Ugandan Women Trained with Nutrition Program Revitalizing Sembabule's Malnourished

A woman from the Positive Deviance Hearth program educates women on good nutrition practices. {Photo credit: Tadeo Atuhura/MSH.}

Living in a wobbly shack with mud walls and a grass roof has not deterred Tushemerirwe Esparanza from becoming a change agent in the fight against child malnutrition in her village of Nantungo, in Lwebitakuli Sub County Uganda. Tushemerirwe has helped teach her home village that balanced nutrition is important for children’s health and development—malnutrition is responsible for nearly 60 percent of infant deaths in Uganda.
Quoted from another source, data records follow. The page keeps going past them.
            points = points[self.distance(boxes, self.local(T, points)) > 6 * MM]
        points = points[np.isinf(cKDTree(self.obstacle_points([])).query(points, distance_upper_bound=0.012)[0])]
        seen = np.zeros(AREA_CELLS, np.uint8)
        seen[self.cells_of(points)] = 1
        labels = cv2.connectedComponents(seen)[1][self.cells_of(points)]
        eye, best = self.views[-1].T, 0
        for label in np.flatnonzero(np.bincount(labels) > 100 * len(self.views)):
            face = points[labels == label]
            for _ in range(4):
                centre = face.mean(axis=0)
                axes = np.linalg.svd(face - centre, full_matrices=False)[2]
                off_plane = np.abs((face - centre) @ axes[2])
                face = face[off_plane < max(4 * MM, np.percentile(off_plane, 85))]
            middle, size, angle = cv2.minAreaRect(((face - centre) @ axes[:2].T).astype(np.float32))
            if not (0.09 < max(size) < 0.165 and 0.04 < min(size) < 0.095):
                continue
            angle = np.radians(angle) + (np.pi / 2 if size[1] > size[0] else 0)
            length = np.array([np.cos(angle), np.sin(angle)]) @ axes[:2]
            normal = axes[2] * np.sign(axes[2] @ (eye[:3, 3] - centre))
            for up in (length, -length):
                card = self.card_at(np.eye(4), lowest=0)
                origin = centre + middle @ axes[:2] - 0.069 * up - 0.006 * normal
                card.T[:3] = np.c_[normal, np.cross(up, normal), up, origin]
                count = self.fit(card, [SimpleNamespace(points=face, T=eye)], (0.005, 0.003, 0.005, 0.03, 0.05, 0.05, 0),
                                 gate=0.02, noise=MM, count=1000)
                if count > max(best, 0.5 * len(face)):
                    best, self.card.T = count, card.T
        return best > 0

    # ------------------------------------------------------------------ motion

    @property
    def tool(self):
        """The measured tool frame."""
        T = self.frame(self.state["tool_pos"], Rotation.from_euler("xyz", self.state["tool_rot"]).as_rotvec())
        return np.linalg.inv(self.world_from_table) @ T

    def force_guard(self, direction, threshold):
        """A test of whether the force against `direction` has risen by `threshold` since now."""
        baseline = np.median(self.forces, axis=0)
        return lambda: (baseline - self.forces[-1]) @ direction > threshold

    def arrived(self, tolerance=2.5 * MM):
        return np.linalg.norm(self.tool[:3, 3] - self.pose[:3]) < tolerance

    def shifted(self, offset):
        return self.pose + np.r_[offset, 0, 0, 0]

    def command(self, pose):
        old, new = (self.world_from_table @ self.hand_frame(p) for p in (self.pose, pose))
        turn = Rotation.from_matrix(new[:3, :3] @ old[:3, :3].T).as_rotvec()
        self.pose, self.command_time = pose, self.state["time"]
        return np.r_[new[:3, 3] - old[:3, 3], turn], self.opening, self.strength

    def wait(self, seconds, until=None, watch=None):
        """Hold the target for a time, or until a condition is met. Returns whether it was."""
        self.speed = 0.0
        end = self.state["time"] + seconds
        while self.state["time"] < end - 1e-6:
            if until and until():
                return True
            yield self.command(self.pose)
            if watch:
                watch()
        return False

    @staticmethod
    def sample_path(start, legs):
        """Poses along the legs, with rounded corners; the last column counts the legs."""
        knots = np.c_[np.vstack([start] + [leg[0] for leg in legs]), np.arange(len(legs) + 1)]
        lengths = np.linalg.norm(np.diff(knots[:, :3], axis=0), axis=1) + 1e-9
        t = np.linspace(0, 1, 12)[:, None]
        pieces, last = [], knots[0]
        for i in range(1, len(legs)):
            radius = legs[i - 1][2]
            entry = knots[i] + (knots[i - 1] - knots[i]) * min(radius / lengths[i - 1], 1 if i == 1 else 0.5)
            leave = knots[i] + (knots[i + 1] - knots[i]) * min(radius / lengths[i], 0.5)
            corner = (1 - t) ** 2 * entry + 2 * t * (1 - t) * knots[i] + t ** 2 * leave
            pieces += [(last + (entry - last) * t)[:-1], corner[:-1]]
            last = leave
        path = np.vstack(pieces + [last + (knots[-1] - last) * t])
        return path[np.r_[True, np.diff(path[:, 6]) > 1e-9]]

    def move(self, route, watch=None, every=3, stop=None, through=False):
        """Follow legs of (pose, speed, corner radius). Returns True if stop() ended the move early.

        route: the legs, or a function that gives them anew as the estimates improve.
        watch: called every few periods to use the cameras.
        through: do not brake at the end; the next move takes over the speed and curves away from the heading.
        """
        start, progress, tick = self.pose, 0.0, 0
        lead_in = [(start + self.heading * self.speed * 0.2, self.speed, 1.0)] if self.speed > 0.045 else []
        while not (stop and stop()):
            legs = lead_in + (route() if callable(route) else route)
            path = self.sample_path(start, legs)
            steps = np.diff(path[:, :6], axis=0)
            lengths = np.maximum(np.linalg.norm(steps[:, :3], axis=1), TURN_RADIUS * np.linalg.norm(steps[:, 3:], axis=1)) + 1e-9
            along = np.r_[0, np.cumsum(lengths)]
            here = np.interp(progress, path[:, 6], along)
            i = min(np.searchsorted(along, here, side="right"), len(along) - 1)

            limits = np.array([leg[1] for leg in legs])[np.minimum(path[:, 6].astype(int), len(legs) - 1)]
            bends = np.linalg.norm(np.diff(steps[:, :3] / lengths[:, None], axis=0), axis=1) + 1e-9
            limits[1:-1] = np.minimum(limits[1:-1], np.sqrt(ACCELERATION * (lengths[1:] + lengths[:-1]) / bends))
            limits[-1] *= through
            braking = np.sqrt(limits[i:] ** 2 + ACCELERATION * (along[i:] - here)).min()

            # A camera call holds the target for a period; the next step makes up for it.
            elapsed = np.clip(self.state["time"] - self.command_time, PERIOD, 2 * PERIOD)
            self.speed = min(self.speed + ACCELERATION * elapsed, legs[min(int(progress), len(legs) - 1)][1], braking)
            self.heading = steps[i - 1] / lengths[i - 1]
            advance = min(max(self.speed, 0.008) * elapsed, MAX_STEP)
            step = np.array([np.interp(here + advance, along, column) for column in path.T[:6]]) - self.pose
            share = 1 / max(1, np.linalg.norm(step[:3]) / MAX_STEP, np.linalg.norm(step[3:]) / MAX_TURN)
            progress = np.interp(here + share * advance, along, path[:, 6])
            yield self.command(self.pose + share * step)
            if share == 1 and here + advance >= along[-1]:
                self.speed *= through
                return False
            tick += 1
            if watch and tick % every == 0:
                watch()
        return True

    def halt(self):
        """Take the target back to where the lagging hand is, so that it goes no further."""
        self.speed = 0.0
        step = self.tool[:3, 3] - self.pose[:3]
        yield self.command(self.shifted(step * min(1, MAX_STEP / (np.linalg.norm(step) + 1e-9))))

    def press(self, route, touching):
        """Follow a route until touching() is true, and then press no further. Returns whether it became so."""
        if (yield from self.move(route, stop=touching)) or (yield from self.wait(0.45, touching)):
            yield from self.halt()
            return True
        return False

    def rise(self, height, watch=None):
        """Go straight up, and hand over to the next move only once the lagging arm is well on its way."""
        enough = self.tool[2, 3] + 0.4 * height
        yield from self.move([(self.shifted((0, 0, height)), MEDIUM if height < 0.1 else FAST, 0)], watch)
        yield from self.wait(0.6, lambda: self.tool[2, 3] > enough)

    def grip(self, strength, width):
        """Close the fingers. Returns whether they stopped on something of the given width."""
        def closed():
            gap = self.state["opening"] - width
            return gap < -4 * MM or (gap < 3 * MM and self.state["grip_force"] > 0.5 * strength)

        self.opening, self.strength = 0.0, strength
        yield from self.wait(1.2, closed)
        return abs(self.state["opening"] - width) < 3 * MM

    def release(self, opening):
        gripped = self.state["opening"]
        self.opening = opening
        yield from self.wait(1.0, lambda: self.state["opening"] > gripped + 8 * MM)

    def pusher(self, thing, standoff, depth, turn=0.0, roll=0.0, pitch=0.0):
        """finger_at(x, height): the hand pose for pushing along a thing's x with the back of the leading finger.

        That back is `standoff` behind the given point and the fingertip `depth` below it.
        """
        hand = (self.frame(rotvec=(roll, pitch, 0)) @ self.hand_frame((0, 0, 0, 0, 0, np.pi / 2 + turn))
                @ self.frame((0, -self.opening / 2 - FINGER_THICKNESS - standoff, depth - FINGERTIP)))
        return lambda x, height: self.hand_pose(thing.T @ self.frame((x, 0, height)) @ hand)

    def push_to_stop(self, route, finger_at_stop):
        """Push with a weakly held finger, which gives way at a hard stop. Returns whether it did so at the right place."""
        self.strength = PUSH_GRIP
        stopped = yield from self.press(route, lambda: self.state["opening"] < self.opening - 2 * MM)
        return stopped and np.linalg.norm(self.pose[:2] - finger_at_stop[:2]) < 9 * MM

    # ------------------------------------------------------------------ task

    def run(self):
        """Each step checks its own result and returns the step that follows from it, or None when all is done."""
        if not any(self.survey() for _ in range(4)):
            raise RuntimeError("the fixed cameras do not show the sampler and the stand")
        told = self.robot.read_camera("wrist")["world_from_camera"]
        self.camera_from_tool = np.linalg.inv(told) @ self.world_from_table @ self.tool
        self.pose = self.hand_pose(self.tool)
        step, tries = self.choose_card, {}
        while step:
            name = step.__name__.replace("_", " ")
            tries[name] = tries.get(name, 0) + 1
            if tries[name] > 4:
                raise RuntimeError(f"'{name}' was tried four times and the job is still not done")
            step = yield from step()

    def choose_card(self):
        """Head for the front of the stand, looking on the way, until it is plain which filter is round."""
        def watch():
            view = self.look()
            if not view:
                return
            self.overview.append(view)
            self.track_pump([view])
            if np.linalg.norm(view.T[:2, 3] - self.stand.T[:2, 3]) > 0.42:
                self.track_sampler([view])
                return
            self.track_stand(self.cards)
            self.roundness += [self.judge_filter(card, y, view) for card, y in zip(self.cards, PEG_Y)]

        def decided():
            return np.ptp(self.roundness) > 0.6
But spreading that message was not easy for her at first.

“When I was starting out, many women despised me. They did not think that I would have anything valuable to say to them,” Tushemerirwe recalls.

It all began when village health team members trained by STRIDES for Family Health visited Tushemerirwe’s village. Tushemerirwe’s child was healthy while other children in the neighborhood were malnourished.

The village health team asked Tushemerirwe to help train other women to feed their children well using the Positive Deviance Hearth Program. Tushemerirwe underwent training by STRIDES, and then returned to her village equipped with skills to fight child malnutrition.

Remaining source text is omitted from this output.